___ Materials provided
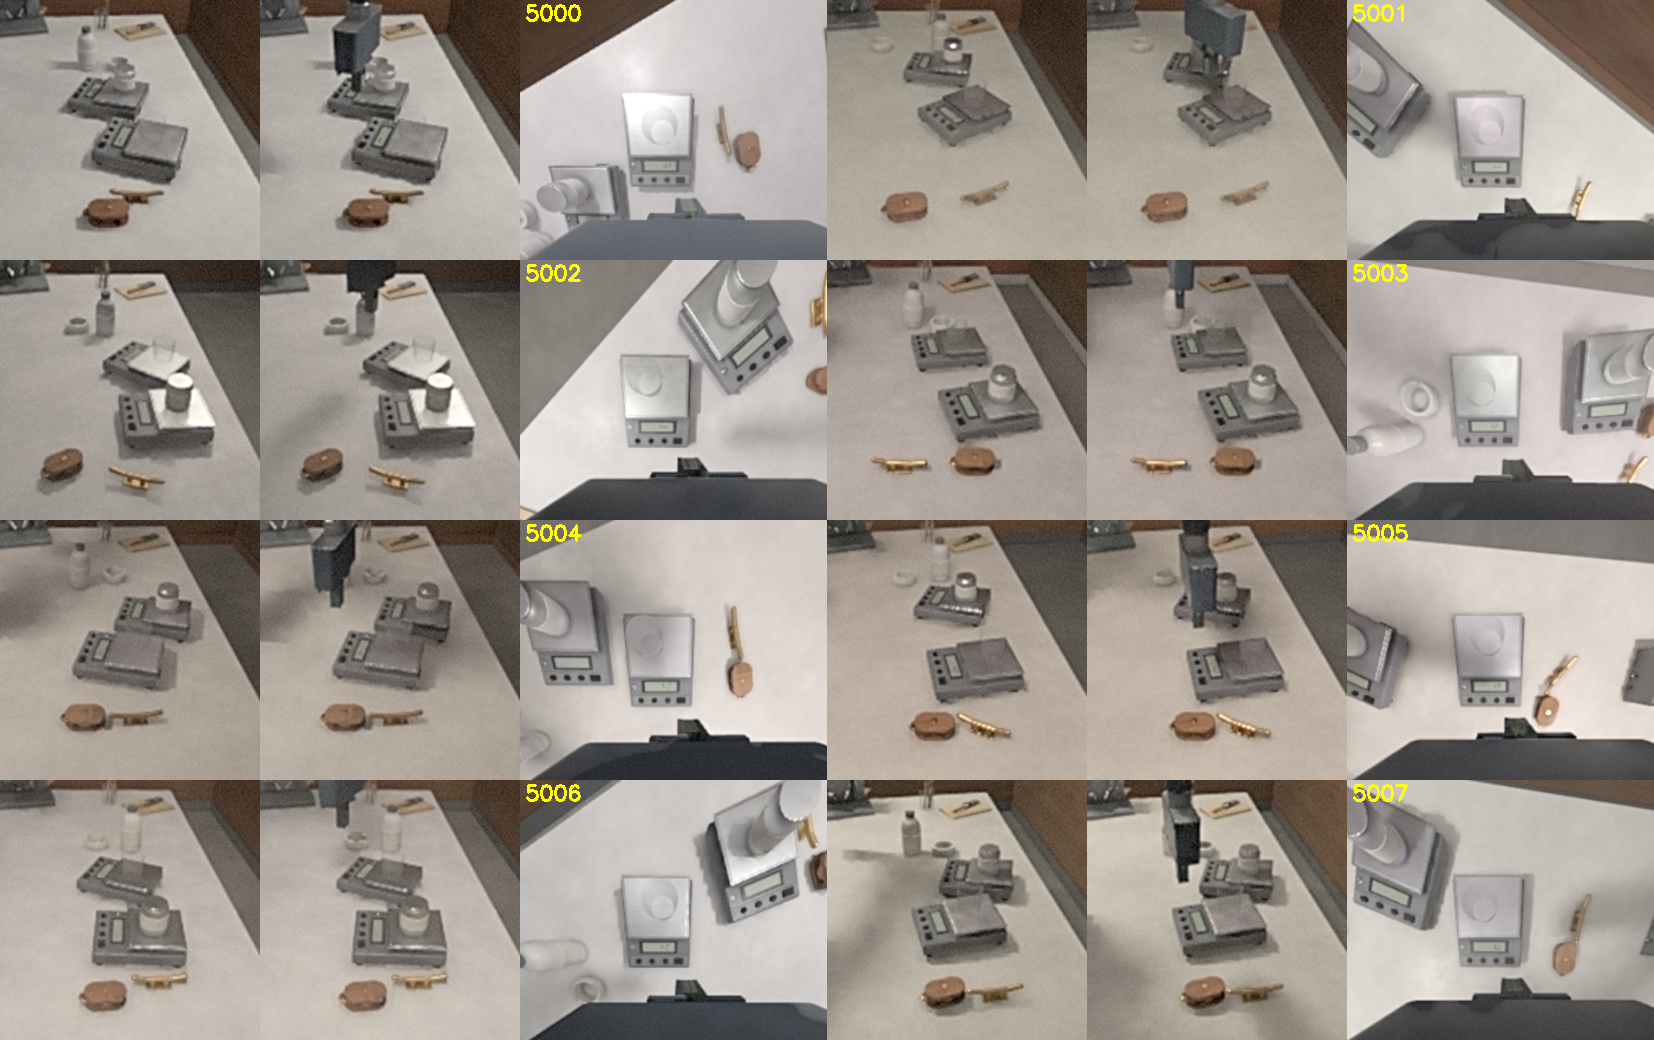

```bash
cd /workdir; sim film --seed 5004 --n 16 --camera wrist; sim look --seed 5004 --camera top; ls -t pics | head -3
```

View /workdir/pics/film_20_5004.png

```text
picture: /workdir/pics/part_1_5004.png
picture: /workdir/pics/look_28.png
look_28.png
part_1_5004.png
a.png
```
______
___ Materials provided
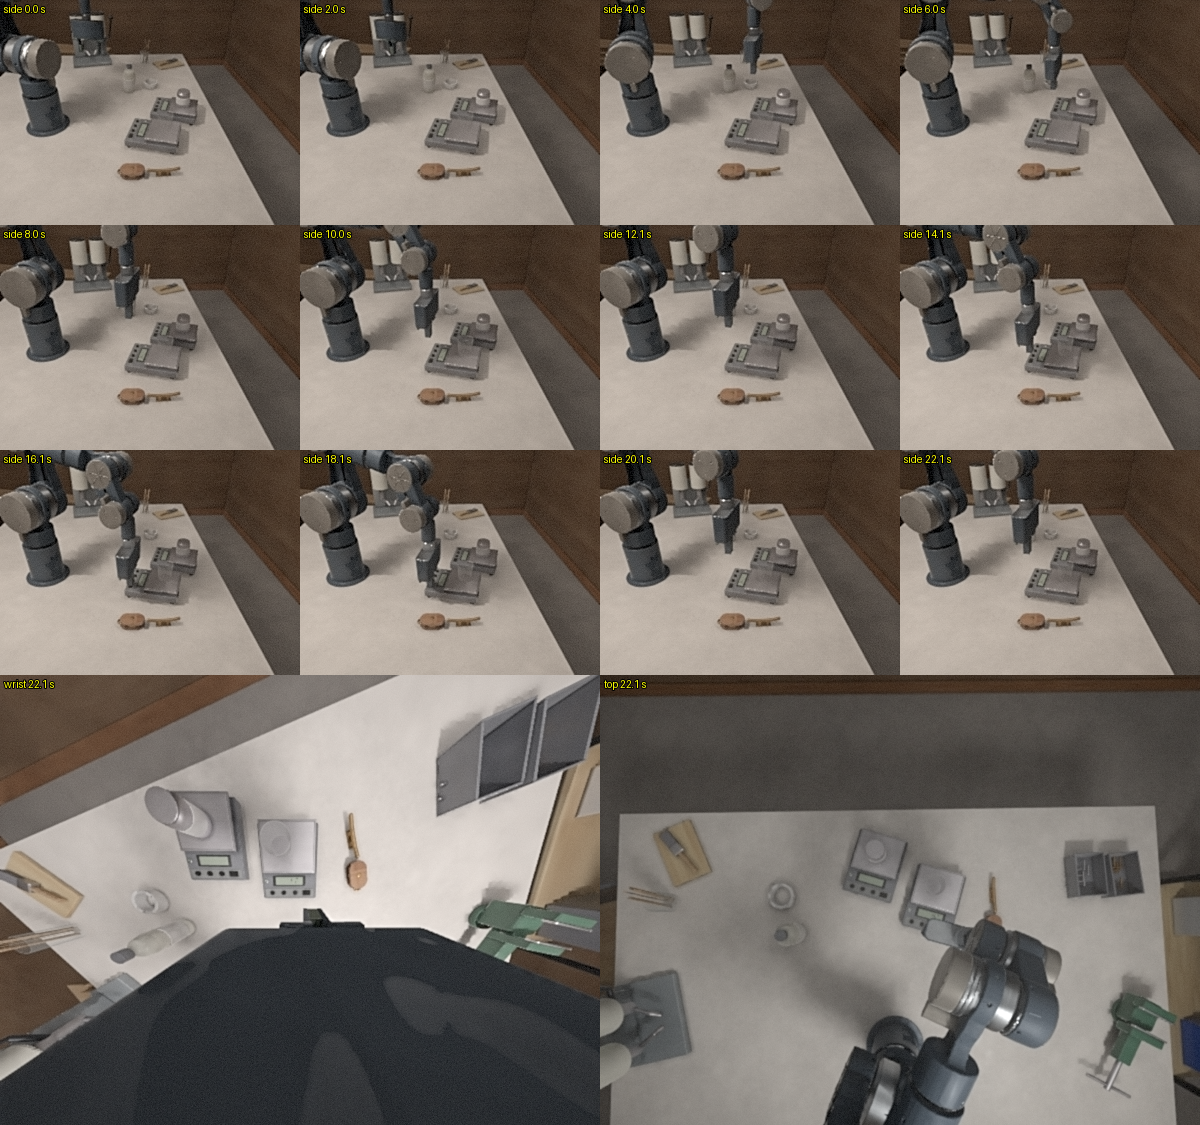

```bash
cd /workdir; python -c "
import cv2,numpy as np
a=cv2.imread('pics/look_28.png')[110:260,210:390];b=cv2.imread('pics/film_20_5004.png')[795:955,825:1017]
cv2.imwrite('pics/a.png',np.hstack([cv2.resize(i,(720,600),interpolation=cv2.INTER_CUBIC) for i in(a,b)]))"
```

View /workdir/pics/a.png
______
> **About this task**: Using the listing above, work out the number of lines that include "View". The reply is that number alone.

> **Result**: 2